The testing code of a TestCase instance should be entirely self contained, such that it can be run either in isolation or in arbitrary combination with any number of other test cases.

The simplest TestCase subclass will simply override the runTest() method in order to perform specific testing code:

import unittest

class DefaultWidgetSizeTestCase(unittest.TestCase):
    def runTest(self):
        widget = Widget('The widget')
        self.assertEqual(widget.size(), (50, 50), 'incorrect default size')

Note that in order to test something, we use one of the assert*() methods provided by the TestCase base class. If the test fails, an exception will be raised, and unittest will identify the test case as a failure. Any other exceptions will be treated as errors. This helps you identify where the problem is: failures are caused by incorrect results - a 5 where you expected a 6. Errors are caused by incorrect code - e.g., a TypeError caused by an incorrect function call.

The way to run a test case will be described later. For now, note that to construct an instance of such a test case, we call its constructor without arguments:

testCase = DefaultWidgetSizeTestCase()

Now, such test cases can be numerous, and their set-up can be repetitive. In the above case, constructing a Widget in each of 100 Widget test case subclasses would mean unsightly duplication.

Luckily, we can factor out such set-up code by implementing a method called setUp(), which the testing framework will automatically call for us when we run the test:

import unittest

class SimpleWidgetTestCase(unittest.TestCase):
    def setUp(self):
        self.widget = Widget('The widget')

class DefaultWidgetSizeTestCase(SimpleWidgetTestCase):
    def runTest(self):
        self.assertEqual(self.widget.size(), (50,50),
                         'incorrect default size')

class WidgetResizeTestCase(SimpleWidgetTestCase):
    def runTest(self):
        self.widget.resize(100,150)
        self.assertEqual(self.widget.size(), (100,150),
                         'wrong size after resize')

If the setUp() method raises an exception while the test is running, the framework will consider the test to have suffered an error, and the runTest() method will not be executed.

Similarly, we can provide a tearDown() method that tidies up after the runTest() method has been run:

import unittest

class SimpleWidgetTestCase(unittest.TestCase):
    def setUp(self):
        self.widget = Widget('The widget')

    def tearDown(self):
        self.widget.dispose()
        self.widget = None

If setUp() succeeded, the tearDown() method will be run whether runTest() succeeded or not.

Such a working environment for the testing code is called a fixture.
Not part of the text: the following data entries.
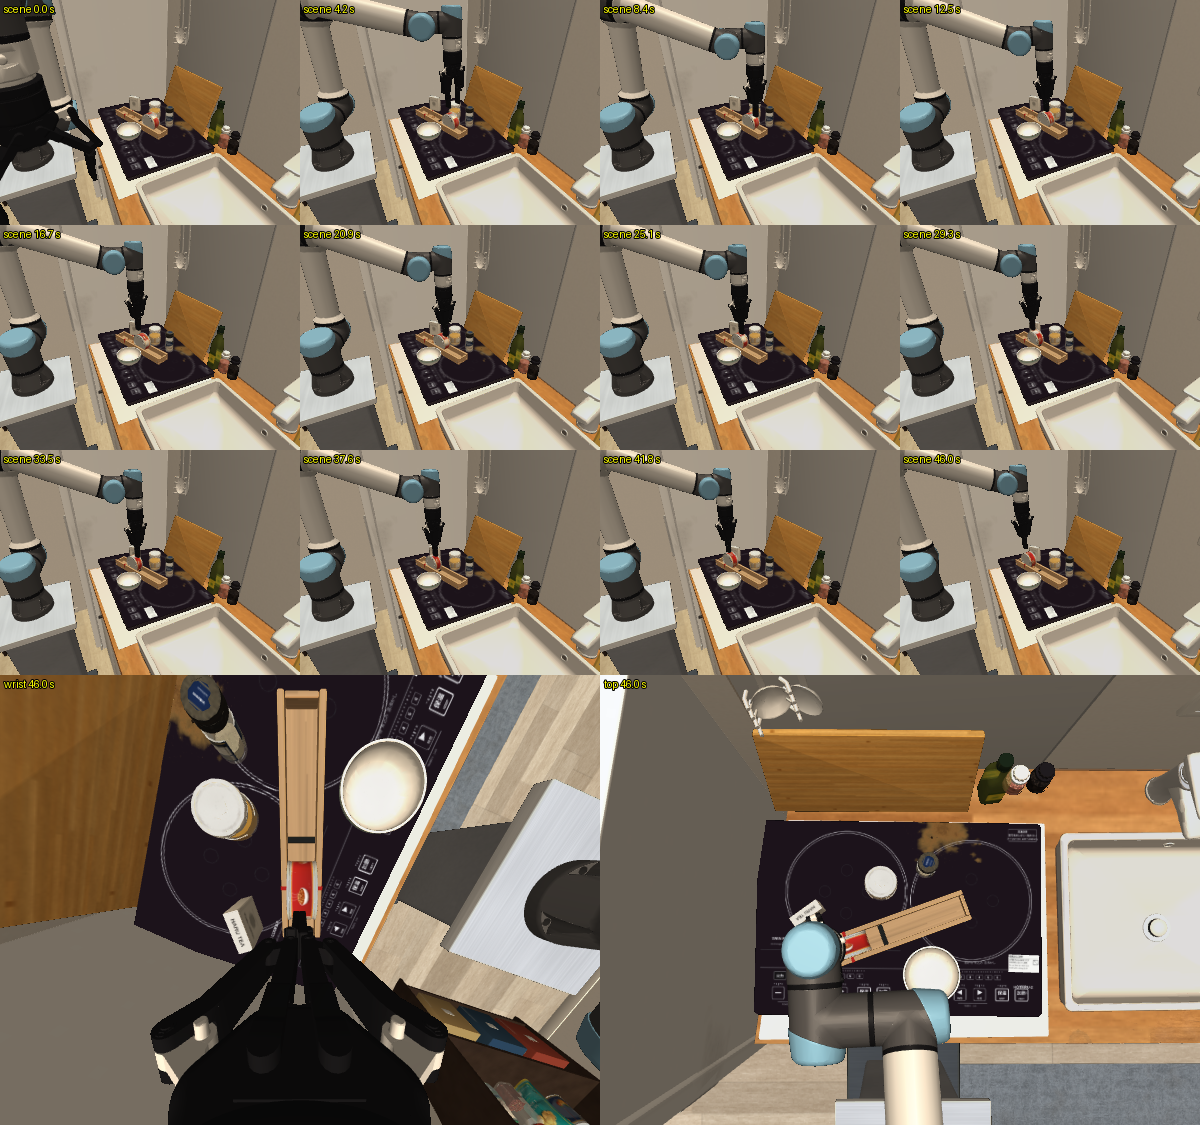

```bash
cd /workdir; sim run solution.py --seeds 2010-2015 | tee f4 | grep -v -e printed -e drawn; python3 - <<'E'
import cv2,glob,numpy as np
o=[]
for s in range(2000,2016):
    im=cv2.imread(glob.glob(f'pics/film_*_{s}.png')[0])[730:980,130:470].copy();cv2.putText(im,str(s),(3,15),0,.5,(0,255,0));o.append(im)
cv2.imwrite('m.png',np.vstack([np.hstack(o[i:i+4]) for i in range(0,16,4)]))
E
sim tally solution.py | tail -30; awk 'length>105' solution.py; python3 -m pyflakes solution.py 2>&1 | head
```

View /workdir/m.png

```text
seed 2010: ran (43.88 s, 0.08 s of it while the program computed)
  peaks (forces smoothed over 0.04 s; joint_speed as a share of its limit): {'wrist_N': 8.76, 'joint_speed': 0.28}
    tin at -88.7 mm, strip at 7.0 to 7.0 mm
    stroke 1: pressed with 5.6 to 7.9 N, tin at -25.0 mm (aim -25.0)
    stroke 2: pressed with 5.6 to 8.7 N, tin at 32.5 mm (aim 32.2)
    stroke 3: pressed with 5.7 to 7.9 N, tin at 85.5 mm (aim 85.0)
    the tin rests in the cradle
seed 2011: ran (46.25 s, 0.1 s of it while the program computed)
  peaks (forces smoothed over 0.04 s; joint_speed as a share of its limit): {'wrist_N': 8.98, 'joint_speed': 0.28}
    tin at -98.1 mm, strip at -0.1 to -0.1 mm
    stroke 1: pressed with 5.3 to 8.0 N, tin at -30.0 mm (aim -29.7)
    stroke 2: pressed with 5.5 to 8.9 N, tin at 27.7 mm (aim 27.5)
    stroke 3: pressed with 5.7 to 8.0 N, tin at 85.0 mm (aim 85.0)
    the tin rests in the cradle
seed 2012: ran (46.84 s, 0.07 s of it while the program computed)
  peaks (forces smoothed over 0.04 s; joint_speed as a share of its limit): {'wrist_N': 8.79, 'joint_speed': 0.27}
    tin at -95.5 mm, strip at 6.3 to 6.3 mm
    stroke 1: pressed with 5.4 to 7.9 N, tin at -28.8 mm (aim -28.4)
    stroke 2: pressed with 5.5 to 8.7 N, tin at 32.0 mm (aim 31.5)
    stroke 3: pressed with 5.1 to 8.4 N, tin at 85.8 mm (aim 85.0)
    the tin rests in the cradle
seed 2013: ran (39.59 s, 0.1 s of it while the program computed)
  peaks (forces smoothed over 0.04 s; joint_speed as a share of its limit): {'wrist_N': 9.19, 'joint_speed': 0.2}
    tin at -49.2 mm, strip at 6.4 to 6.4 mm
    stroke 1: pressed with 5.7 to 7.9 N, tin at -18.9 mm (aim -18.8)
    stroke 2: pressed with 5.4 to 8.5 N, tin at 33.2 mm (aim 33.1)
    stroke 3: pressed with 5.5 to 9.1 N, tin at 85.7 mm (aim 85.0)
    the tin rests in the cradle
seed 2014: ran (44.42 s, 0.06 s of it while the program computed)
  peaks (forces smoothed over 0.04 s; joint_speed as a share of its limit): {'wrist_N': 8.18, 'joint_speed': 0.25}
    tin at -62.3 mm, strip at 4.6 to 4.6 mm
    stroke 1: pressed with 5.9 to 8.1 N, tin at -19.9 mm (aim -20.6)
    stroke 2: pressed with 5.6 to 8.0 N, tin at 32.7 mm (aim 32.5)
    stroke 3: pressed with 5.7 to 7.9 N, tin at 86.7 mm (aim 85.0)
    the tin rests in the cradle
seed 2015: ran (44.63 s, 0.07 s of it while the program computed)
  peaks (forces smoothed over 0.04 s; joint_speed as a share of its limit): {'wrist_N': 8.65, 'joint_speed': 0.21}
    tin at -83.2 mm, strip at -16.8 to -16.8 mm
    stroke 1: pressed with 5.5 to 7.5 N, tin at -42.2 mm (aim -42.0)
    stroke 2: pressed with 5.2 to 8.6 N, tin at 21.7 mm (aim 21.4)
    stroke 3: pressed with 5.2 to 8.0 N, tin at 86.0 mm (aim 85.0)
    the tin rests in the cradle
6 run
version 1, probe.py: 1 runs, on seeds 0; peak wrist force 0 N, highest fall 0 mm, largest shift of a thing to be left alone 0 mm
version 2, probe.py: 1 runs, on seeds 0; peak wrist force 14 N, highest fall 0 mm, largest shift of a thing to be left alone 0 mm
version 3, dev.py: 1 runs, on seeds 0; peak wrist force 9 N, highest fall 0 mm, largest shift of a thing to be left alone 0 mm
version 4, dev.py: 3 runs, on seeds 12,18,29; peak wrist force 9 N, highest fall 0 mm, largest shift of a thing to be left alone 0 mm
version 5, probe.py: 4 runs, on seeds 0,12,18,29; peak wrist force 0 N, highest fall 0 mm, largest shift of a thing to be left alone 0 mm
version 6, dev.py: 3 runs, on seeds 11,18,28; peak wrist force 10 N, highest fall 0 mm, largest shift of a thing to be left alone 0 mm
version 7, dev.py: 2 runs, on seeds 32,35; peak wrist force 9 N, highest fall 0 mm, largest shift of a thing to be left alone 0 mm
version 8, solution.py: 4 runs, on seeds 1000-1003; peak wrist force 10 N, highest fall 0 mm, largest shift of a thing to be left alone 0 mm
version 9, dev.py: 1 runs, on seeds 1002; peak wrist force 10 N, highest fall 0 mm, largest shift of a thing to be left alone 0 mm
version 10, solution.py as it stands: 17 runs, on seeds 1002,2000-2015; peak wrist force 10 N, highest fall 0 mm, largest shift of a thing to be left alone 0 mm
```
Often, many small test cases will use the same fixture. In this case, we would end up subclassing SimpleWidgetTestCase into many small one-method classes such as DefaultWidgetSizeTestCase. This is time-consuming and discouraging, so in the same vein as JUnit, unittest provides a simpler mechanism:

import unittest

class WidgetTestCase(unittest.TestCase):
    def setUp(self):
        self.widget = Widget('The widget')

    def tearDown(self):
        self.widget.dispose()
        self.widget = None

    def test_default_size(self):
        self.assertEqual(self.widget.size(), (50,50),
                         'incorrect default size')

    def test_resize(self):
        self.widget.resize(100,150)
        self.assertEqual(self.widget.size(), (100,150),
                         'wrong size after resize')

Here we have not provided a runTest() method, but have instead provided two different test methods. Class instances will now each run one of the test_*() methods, with self.widget created and destroyed separately for each instance. When creating an instance we must specify the test method it is to run. We do this by passing the method name in the constructor:

defaultSizeTestCase = WidgetTestCase('test_default_size')
resizeTestCase = WidgetTestCase('test_resize')

Test case instances are grouped together according to the features they test. unittest provides a mechanism for this: the test suite, represented by unittest’s TestSuite class:

widgetTestSuite = unittest.TestSuite()
widgetTestSuite.addTest(WidgetTestCase('test_default_size'))
widgetTestSuite.addTest(WidgetTestCase('test_resize'))

For the ease of running tests, as we will see later, it is a good idea to provide in each test module a callable object that returns a pre-built test suite:

def suite():
    suite = unittest.TestSuite()
    suite.addTest(WidgetTestCase('test_default_size'))
    suite.addTest(WidgetTestCase('test_resize'))
    return suite

or even:

def suite():
    tests = ['test_default_size', 'test_resize']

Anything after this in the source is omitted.